Our competitors or benchmarkers hate it: Because it allows the vendor to increase their margin potential. Our view is that you don't have to dress down a vendor and take everything. If you keep doing that, you'll pay through other means. It's just that you won't know you're paying for it


2. Remediate underperformance, don’t just tolerate it

Let’s call it. Most vendor underperformance drags on for far too long. Clients often feel stuck: the effort to switch feels worse than the pain of staying.

We help our clients get unstuck.

How we do it:

  • Use hard data. We bring performance baselines to the table. Not theoretical metrics - actual delivery comparisons from similar vendors in similar industries.
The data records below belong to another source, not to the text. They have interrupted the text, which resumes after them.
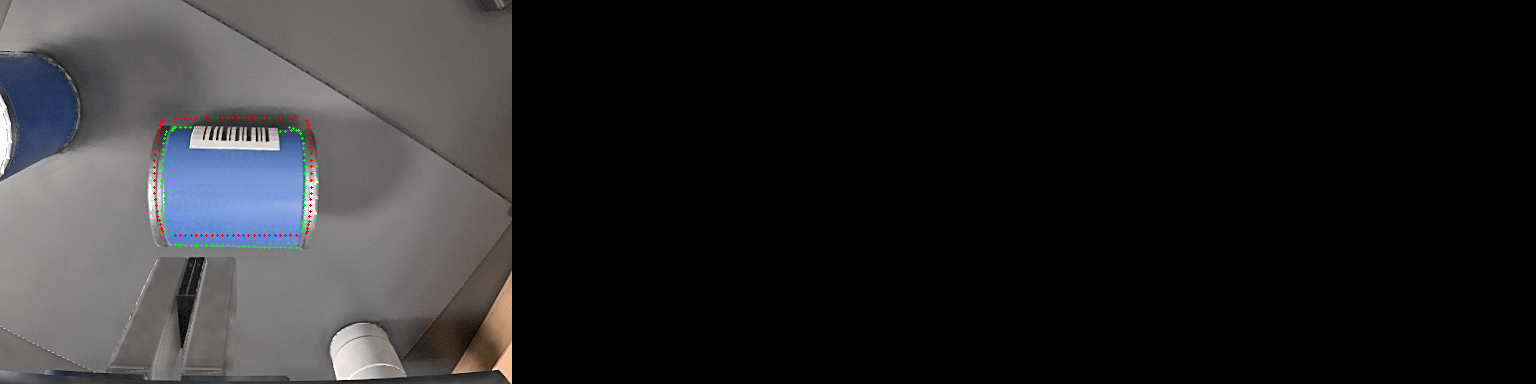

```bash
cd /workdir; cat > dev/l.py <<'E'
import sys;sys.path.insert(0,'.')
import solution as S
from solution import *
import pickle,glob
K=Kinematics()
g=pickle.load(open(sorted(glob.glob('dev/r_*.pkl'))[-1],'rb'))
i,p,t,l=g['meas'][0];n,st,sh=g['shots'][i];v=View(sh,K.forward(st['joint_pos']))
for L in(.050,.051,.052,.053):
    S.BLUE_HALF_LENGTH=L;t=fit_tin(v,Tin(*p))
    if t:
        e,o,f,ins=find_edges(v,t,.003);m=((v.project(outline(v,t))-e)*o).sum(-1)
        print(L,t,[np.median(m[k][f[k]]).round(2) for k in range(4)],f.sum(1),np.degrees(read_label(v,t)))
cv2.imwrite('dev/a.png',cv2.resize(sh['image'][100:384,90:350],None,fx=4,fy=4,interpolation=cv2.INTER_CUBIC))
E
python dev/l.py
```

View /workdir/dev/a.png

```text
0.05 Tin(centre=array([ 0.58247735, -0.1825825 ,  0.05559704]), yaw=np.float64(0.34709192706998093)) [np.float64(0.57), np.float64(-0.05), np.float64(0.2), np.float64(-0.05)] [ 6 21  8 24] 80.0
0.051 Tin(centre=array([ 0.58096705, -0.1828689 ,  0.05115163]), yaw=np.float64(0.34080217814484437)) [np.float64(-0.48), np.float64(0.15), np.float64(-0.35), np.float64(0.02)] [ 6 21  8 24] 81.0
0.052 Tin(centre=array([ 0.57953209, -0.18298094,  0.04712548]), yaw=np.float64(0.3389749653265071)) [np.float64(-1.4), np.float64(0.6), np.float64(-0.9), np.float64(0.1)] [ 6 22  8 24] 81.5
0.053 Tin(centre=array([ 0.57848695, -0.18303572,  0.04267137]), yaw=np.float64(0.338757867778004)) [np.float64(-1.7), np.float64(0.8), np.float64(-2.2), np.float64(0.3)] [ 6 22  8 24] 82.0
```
  • Run structured health checks. We review existing work streams with fresh eyes. Is this deliverable actually useful? Is the velocity acceptable? Where’s the lag?

  • Drive formal recovery plans. If performance is off, don’t dance around it. Set up a 60-90-day structured improvement plan, tie it to commercial levers and monitor it weekly.
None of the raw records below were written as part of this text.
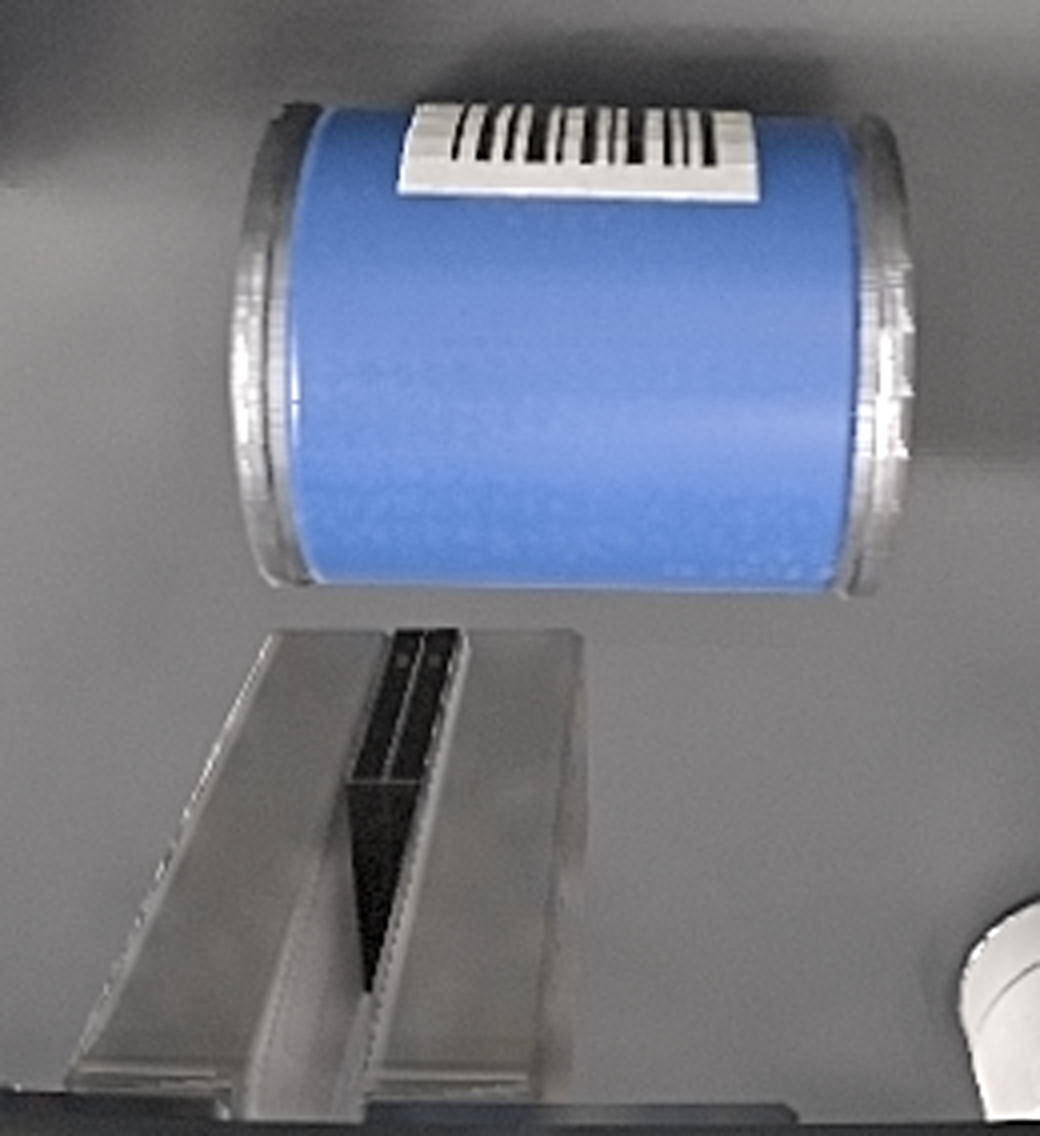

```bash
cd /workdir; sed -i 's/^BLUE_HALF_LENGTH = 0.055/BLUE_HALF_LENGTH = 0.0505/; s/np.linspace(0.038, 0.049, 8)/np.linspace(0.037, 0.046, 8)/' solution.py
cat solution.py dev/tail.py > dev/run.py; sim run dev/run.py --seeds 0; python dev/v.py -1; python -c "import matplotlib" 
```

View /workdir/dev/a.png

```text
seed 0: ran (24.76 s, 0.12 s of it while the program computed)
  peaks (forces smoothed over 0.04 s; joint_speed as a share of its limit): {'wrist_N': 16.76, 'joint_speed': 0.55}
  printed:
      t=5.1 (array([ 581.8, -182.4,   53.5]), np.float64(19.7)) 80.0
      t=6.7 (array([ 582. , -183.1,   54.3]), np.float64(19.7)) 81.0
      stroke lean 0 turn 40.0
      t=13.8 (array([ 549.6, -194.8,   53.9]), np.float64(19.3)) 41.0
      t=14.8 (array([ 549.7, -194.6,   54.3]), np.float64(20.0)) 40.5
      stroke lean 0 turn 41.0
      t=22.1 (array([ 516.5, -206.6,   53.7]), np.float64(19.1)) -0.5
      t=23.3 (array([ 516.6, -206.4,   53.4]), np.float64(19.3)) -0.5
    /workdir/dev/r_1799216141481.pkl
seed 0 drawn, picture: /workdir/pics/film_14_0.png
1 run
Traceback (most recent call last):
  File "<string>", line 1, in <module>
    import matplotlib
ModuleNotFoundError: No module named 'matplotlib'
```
Why vendors respond: Because it’s still a chance to protect the relationship and they usually know they’ve slipped. If you’re direct and fair, most will want to make it right. If they don’t, we’ll help you find someone who will.


3. Run an Inverted Bid

Think of it as a reverse tender. Instead of issuing a long RFP and waiting for overengineered responses, you do the opposite.

How it works:

  • You define the outcomes you want.

  • You set the price point you're willing to pay.

  • Then you challenge the market to show how they’ll deliver.

No long sales decks. No “here’s our global capability” fluff. Just: Can you do it, and how?

Why it works:

  • Speed. You get to the right shortlist in a fortnight, not six months.

  • Quality of response. You see who’s hungry, smart and agile enough to work within constraints.

  • Value discipline. It forces vendors to design solutions from a client’s point of view, not a sales quota.

We’ve helped clients run inverted bids that surfaced world-class vendors they’d never have found via traditional tendering.


4. Consolidate where it helps...but also diversify to keep providers sharp

Consolidation isn’t always the answer, but if you’re struggling to get scale discounts or manage multiple small vendors, it might be.

What we look for:

  • Redundancy across providers. Are three firms doing variations of the same thing?

  • Fragmented commercial models. Too many different ways of billing for similar services often means hidden cost.

  • Governance overhead. Each additional vendor adds management effort. Sometimes consolidation simplifies ops and saves money.

But equally...diversification is a powerful lever.

If one provider has become too big, too comfortable or too embedded, introduce targeted competition. Use niche vendors for specialist work or innovation trials. Keep incumbents honest.

We call it ‘horses for courses’ strategy - consolidate to gain scale where needed, and diversify to inject energy, creativity and competitive tension.


5. Review and agree co-investment models...but follow the money

Every vendor loves to say “we’ll invest in this partnership.” But scratch the surface and it’s usually the same three things:

  • Some pursuit hours that were never going to be billed anyway

  • “Free” SME for a workshop

  • Recycled tools that cost them nothing to roll out

At ValueKnox, we unpack these promises and follow the money.

What we do:

  • Demand line-of-sight to real spend. If there’s “investment,” we want to see it in a business case, a P&L line item or a committed budget.

  • Agree what counts. We codify the difference between genuine co-investment (capital, assets, build cost) and BAU Senior Effort/Admin Costs.

  • Negotiate for shared benefits. If they’re investing, we agree on more attractive terms - so it’s fair on both sides.

Why vendors engage: Because when they do have skin in the game, they want a commercial return too. And we’re fine with that - as long as everyone’s cards are on the table.


Bottom line? You don’t need to run a 16 to 20 week market process to get more value. You need a better procurement playbook.


At ValueKnox, we help clients reset vendor relationships, renegotiate smarter contracts, and run fast, creative processes that actually deliver savings.


We don’t help you beat up vendors. We help you build commercial relationships that work for both sides.